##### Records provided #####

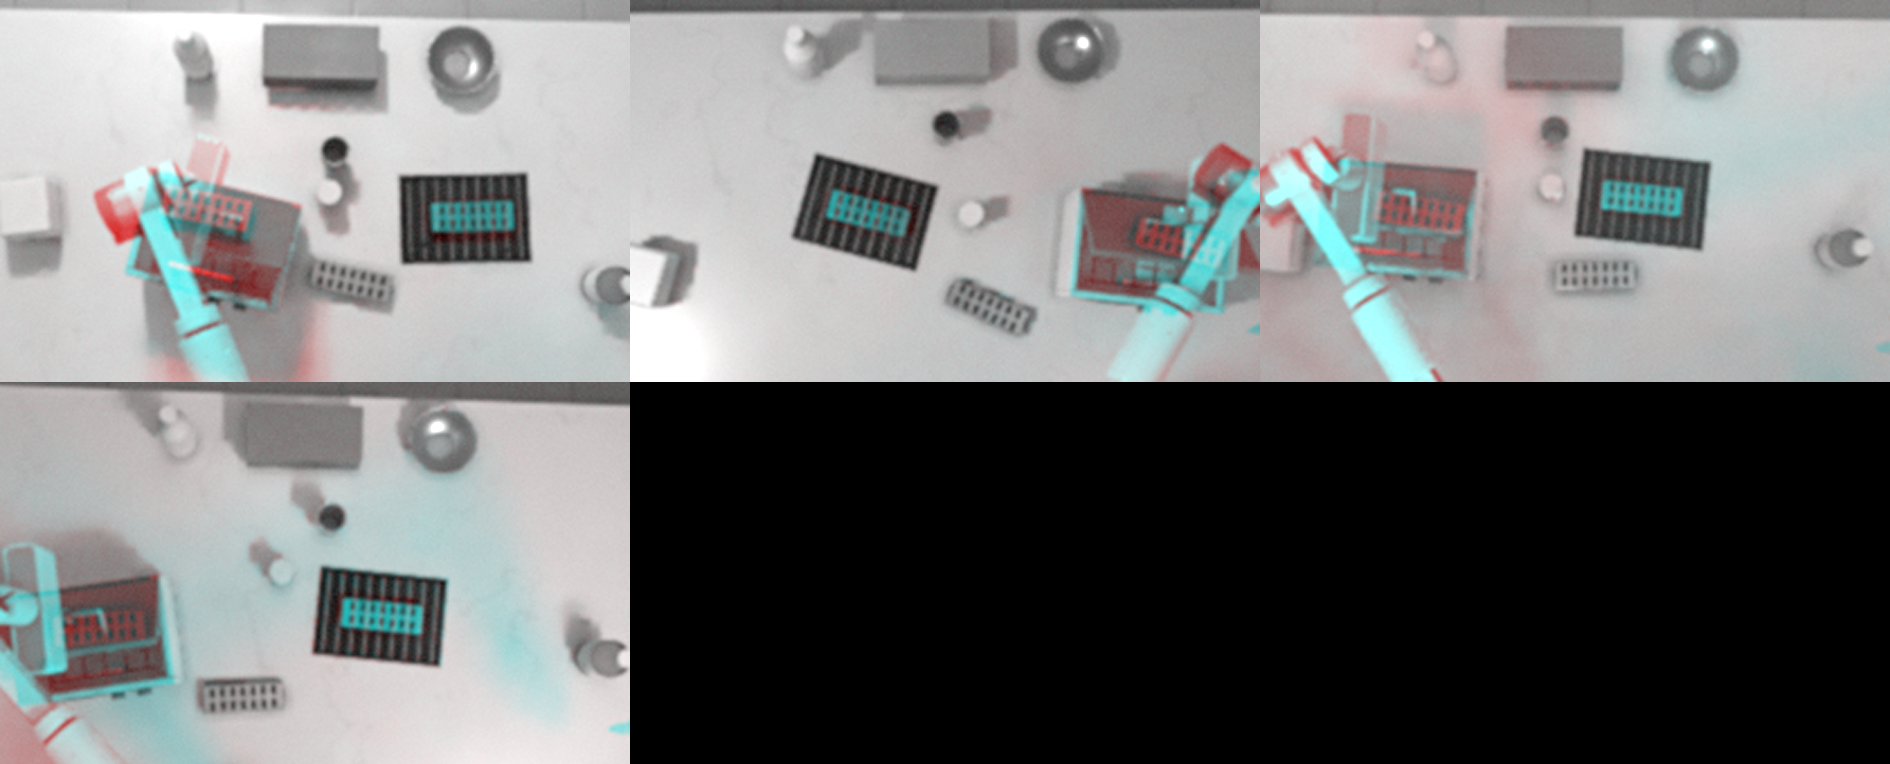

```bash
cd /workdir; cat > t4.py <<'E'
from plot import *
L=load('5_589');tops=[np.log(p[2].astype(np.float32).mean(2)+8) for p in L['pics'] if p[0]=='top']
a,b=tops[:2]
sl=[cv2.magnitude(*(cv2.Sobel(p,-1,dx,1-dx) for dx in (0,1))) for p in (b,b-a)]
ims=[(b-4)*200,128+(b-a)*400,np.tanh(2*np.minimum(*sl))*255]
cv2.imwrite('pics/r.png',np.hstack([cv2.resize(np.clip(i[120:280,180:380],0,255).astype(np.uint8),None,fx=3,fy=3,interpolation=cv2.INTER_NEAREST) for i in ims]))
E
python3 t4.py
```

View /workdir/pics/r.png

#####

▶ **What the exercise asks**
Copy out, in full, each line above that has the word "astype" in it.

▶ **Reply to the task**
L=load('5_589');tops=[np.log(p[2].astype(np.float32).mean(2)+8) for p in L['pics'] if p[0]=='top']
cv2.imwrite('pics/r.png',np.hstack([cv2.resize(np.clip(i[120:280,180:380],0,255).astype(np.uint8),None,fx=3,fy=3,interpolation=cv2.INTER_NEAREST) for i in ims]))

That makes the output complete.